MOZN Webinar: Proliferation Financing Regulatory Expectations and Practical Readiness
.png)
MOZN recently hosted a webinar where insights were shared on how trade based money laundering enables proliferation financing, and what institutions need to have in place today.
Proliferation Financing has historically been addressed through sanctions screening and basic compliance controls. Today, regulatory scrutiny, geopolitical developments, and evolving trade-based typologies are fundamentally changing how financial institutions are expected to manage this risk.
Across the GCC and globally, regulators are raising expectations, moving beyond the existence of controls to their effectiveness, governance, and outcomes.
Watch the full webinar recording now
Key Insights
A Changing Regulatory Standard
Regulatory frameworks governing Proliferation Financing are not new. What has changed is how supervisors assess compliance.
Increasingly, institutions are measured against a “should have known” standard, where accountability extends beyond automated screening results to the broader context of customer behaviour, trade activity, and risk indicators.
According to Ilham Tamimi, Founder and Managing Director at FinEthica Advisory FZCO, “Proliferation financing cannot be addressed through sanctions screening alone. Where red flags exist, such as newly incorporated trading entities, vague business activities, illogical correspondent routes, or shipments passing through high‑risk trans‑shipment hubs, a reasonable compliance officer is expected to connect these indicators and assess the risk holistically, rather than treating screening as a checklist exercise.”
This perspective reflects a broader regulatory expectation that institutions apply judgment across the full transaction lifecycle. Screening outcomes are increasingly assessed alongside customer profiles, trade rationale, routing behaviour, and historical exposure to high‑risk jurisdictions. Together, these elements form the basis of an end‑to‑end assessment that enables institutions to identify proliferation‑related risks more effectively and demonstrate defensible compliance decisions.
Geopolitical Context and Trade Exposure
Proliferation Financing risk is closely linked to global trade flows and geopolitical dynamics. Dual‑use goods, trans‑shipment routes, and complex trade networks introduce exposure across multiple jurisdictions.
For financial institutions operating in or connected to the Middle East, this risk is magnified by the region’s role in global trade corridors and correspondent banking networks.

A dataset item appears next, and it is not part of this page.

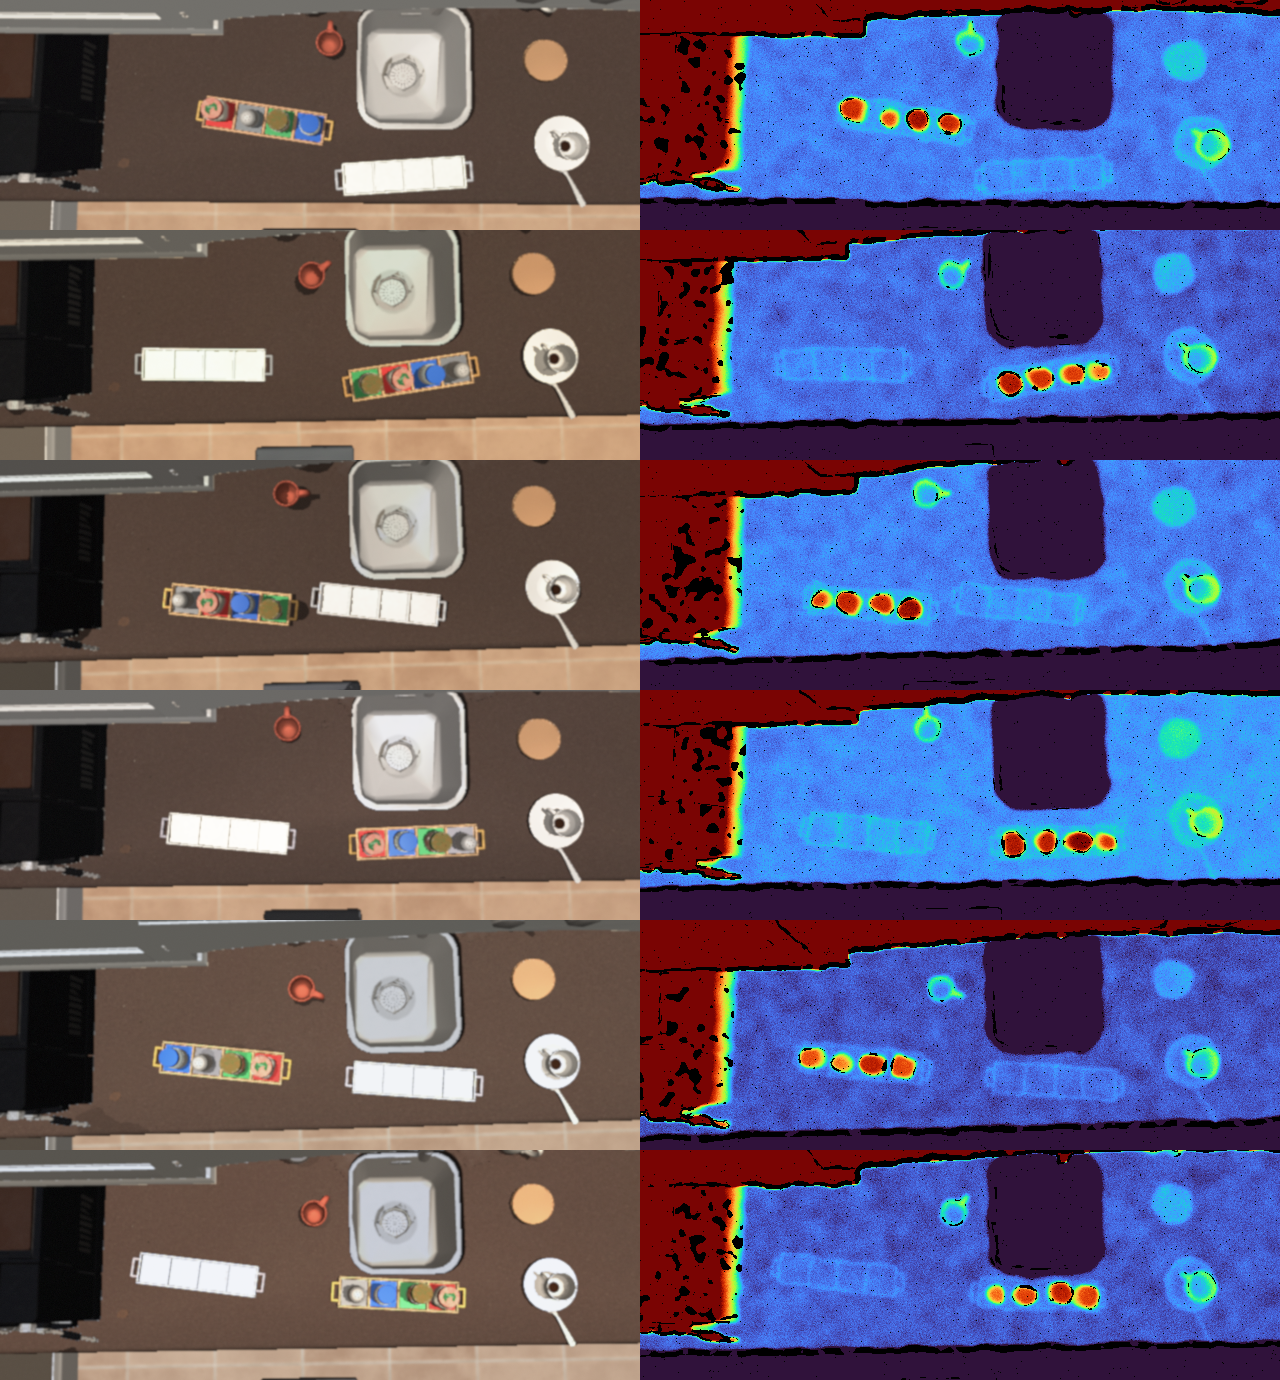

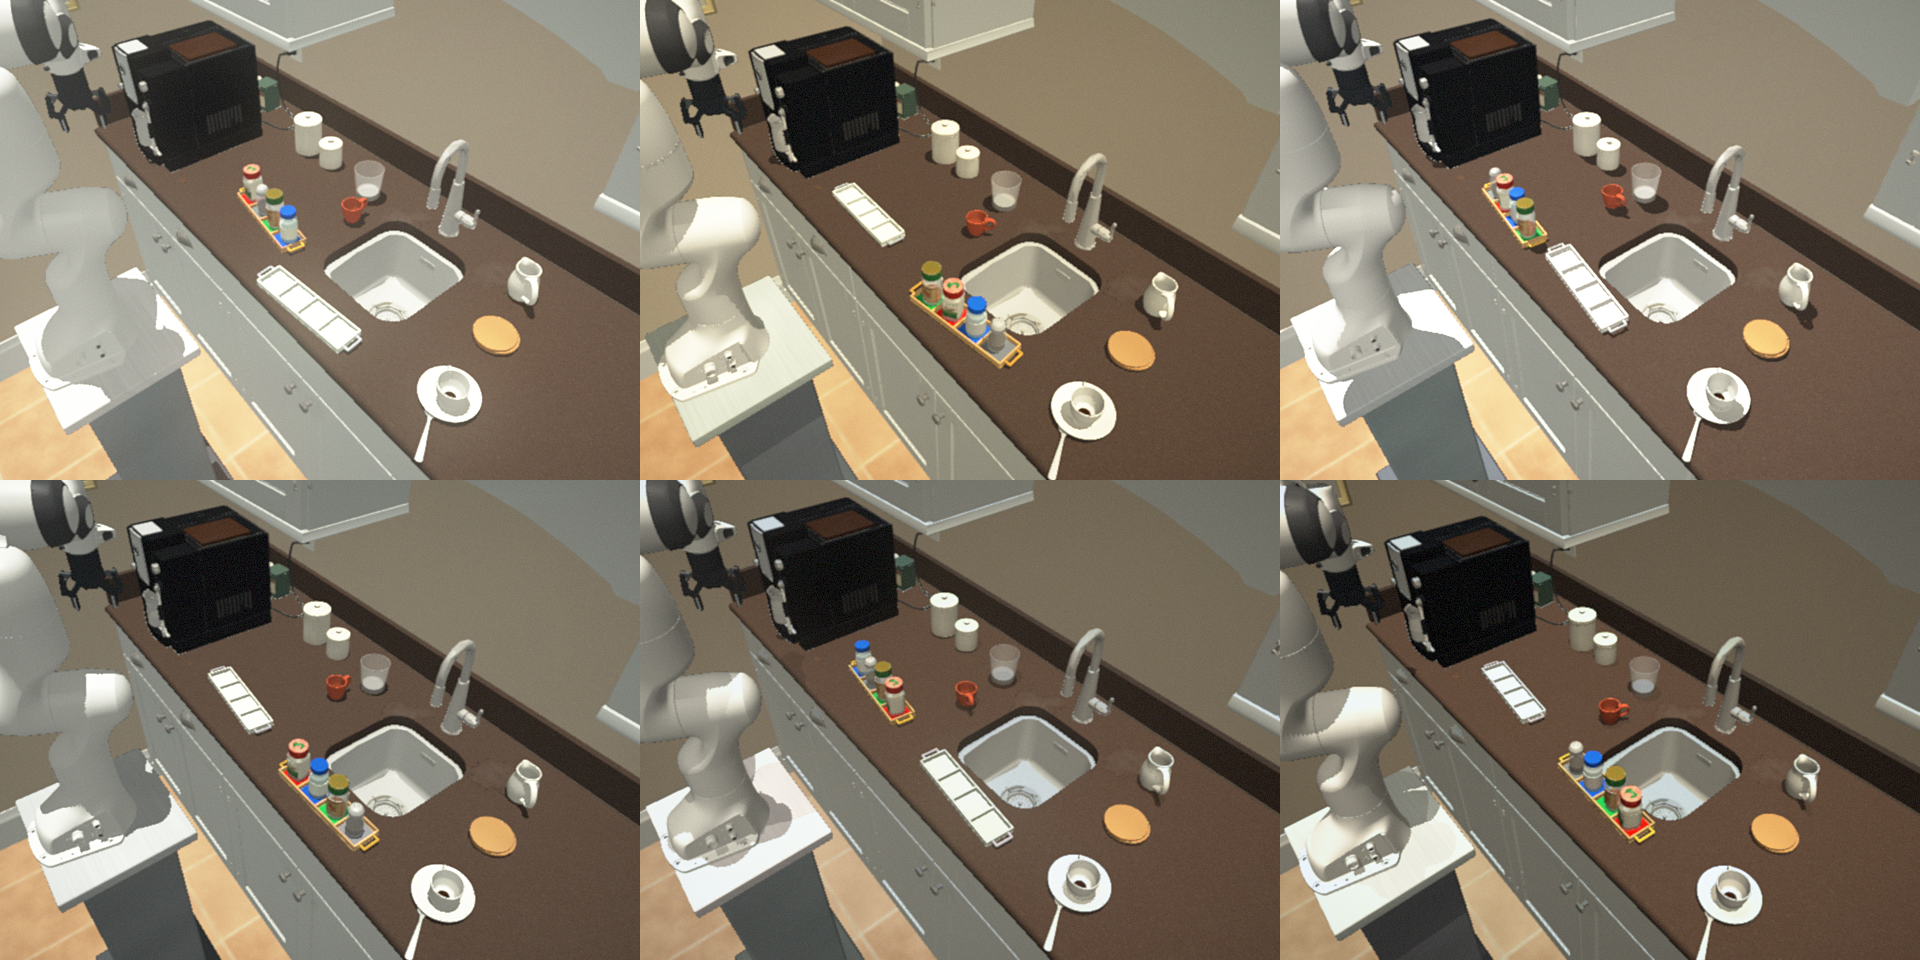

Regulators are now explicitly directing attention to these areas, particularly where trade finance products and international payment structures intersect.
Regulatory Expectations: Effectiveness Over Presence
Supervisory focus has moved decisively from control presence to control performance. Having legislation and regulatory guidance in place is not sufficient on its own; effectiveness depends on how controls are applied in practice on a day‑to‑day basis. Risk assessments represent the critical starting point, particularly enterprise‑wide and proliferation‑financing‑related assessments, and must evolve as threats and risk landscapes change in order to surface inherent and residual risks within customer and product portfolios. Customer due diligence remains foundational, requiring a clear understanding of customers’ businesses, jurisdictions, products, and activities. In parallel, expectations around correspondent banking have risen, with institutions required to actively identify risks and take ownership of them. Trade finance controls are also closely linked to proliferation financing exposure, particularly due to the movement of goods, including dual‑use goods. Taken together, these elements reinforce that isolated or checklist‑driven approaches are no longer effective.
Technology and Operational Readiness
Addressing proliferation financing risk at scale requires a shift in how monitoring systems are designed and applied. Effective detection increasingly depends on moving beyond analysis of individual transactions toward understanding broader patterns, behaviours, and trade relationships. As a result, modern approaches place greater emphasis on data integration, advanced analytics, and explainable AI to support investigators while maintaining regulatory transparency. Importantly, these capabilities are not intended to increase operational burden, but to reduce false positives by improving contextual understanding and enabling more focused, risk‑based investigation.
“Effective detection requires recognizing that proliferation and trade‑based risks are not visible through individual transactions alone, but through the wider networks and structures surrounding them.”
— Mohammad Abusheikha
Strategic Implications for Leadership
For boards, executives, policymakers, and regulators, Proliferation Financing is no longer a niche compliance topic. It is a strategic risk with implications for institutional resilience, regulatory standing, and broader financial system integrity.
As expectations continue to evolve, institutions that embed PF considerations into governance, risk management, and operational design will be best positioned to meet regulatory scrutiny and maintain trust across markets.